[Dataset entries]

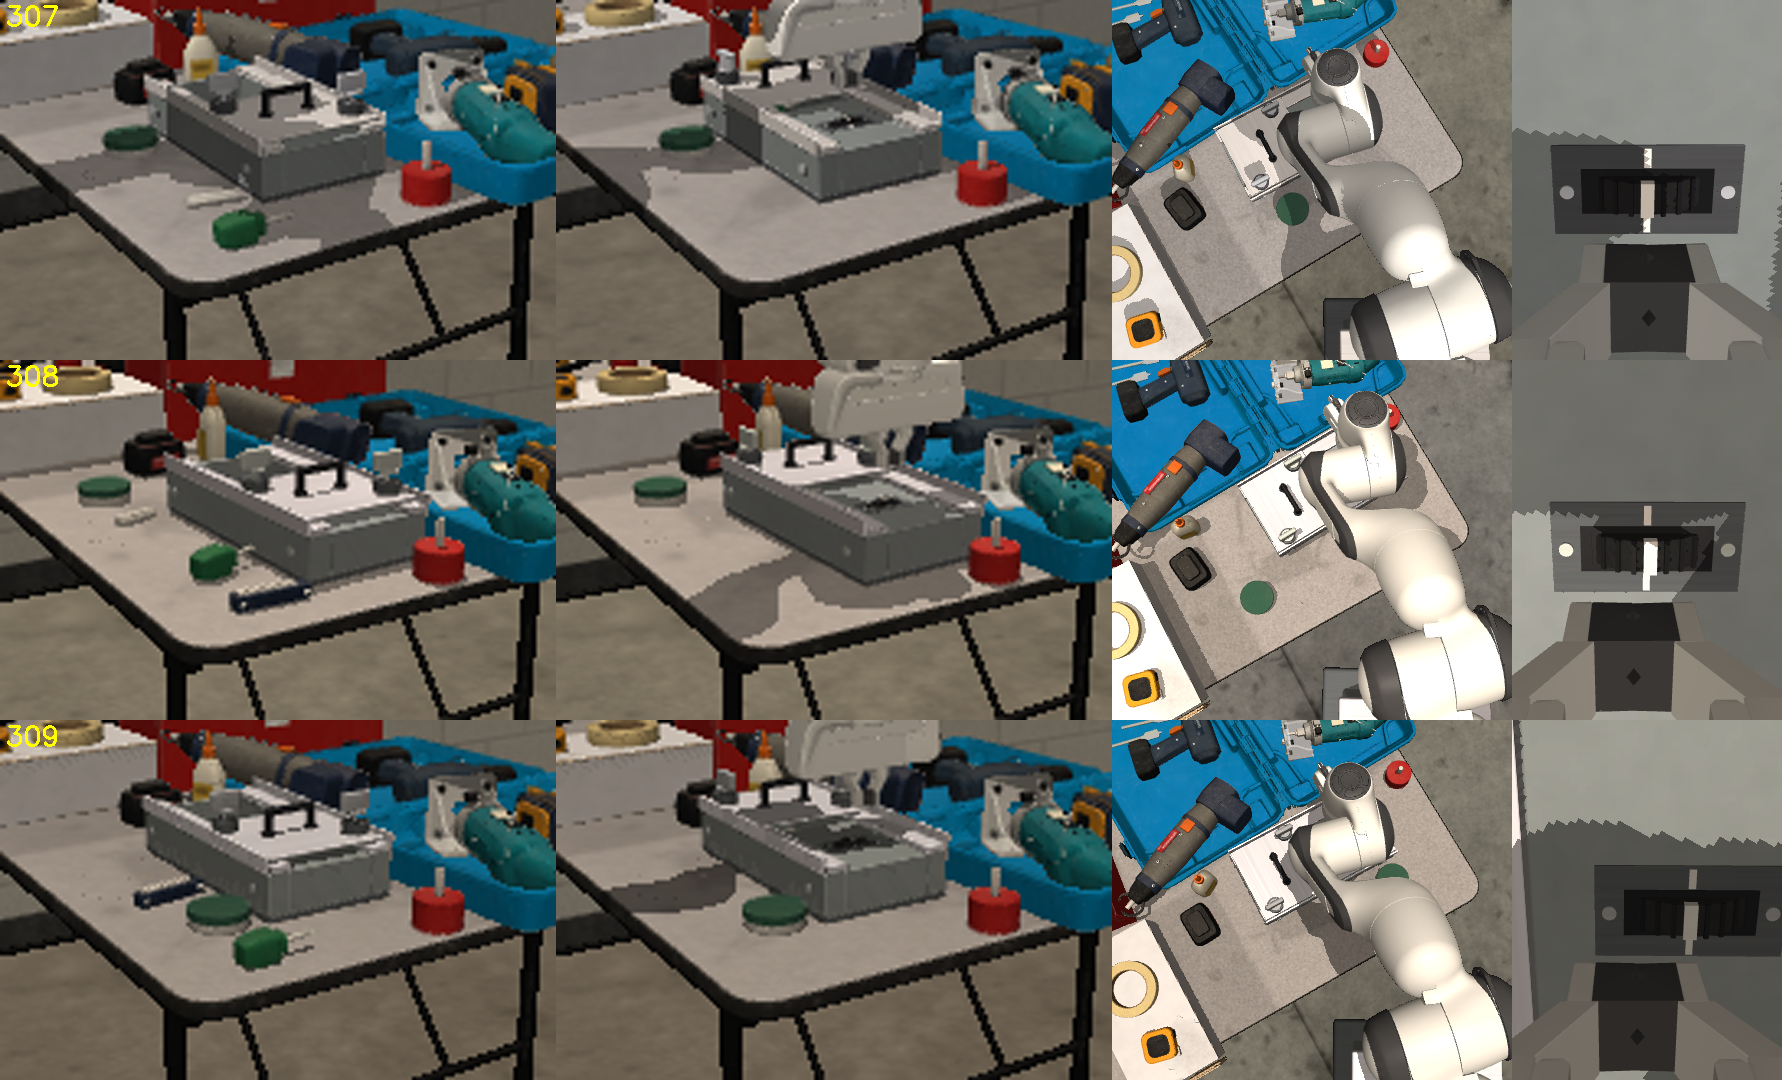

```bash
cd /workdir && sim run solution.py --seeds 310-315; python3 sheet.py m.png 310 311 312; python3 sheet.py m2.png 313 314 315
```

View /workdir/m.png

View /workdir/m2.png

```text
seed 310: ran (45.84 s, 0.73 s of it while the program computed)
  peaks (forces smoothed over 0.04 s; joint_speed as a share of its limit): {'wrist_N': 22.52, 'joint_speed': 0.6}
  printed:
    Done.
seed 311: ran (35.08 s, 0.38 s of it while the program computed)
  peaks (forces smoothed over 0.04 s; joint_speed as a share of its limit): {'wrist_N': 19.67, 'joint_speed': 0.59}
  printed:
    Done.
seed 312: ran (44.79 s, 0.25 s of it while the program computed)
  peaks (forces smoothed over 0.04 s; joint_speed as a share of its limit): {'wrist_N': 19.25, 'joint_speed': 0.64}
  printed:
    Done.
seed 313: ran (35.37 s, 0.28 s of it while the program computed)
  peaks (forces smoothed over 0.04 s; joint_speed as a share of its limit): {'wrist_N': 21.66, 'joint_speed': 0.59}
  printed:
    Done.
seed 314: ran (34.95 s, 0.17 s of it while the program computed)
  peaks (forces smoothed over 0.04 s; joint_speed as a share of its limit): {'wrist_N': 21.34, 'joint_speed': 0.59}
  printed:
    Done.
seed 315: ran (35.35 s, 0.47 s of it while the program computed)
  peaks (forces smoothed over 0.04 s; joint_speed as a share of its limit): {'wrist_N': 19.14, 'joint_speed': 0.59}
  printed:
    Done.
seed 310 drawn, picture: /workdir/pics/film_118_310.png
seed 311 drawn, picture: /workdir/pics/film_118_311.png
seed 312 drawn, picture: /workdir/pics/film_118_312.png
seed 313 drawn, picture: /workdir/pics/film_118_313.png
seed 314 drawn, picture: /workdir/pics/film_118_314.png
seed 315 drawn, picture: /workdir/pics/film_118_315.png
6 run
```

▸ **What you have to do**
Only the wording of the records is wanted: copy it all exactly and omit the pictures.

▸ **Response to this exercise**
```bash
cd /workdir && sim run solution.py --seeds 310-315; python3 sheet.py m.png 310 311 312; python3 sheet.py m2.png 313 314 315
```

View /workdir/m.png

View /workdir/m2.png

```text
seed 310: ran (45.84 s, 0.73 s of it while the program computed)
  peaks (forces smoothed over 0.04 s; joint_speed as a share of its limit): {'wrist_N': 22.52, 'joint_speed': 0.6}
  printed:
    Done.
seed 311: ran (35.08 s, 0.38 s of it while the program computed)
  peaks (forces smoothed over 0.04 s; joint_speed as a share of its limit): {'wrist_N': 19.67, 'joint_speed': 0.59}
  printed:
    Done.
seed 312: ran (44.79 s, 0.25 s of it while the program computed)
  peaks (forces smoothed over 0.04 s; joint_speed as a share of its limit): {'wrist_N': 19.25, 'joint_speed': 0.64}
  printed:
    Done.
seed 313: ran (35.37 s, 0.28 s of it while the program computed)
  peaks (forces smoothed over 0.04 s; joint_speed as a share of its limit): {'wrist_N': 21.66, 'joint_speed': 0.59}
  printed:
    Done.
seed 314: ran (34.95 s, 0.17 s of it while the program computed)
  peaks (forces smoothed over 0.04 s; joint_speed as a share of its limit): {'wrist_N': 21.34, 'joint_speed': 0.59}
  printed:
    Done.
seed 315: ran (35.35 s, 0.47 s of it while the program computed)
  peaks (forces smoothed over 0.04 s; joint_speed as a share of its limit): {'wrist_N': 19.14, 'joint_speed': 0.59}
  printed:
    Done.
seed 310 drawn, picture: /workdir/pics/film_118_310.png
seed 311 drawn, picture: /workdir/pics/film_118_311.png
seed 312 drawn, picture: /workdir/pics/film_118_312.png
seed 313 drawn, picture: /workdir/pics/film_118_313.png
seed 314 drawn, picture: /workdir/pics/film_118_314.png
seed 315 drawn, picture: /workdir/pics/film_118_315.png
6 run
```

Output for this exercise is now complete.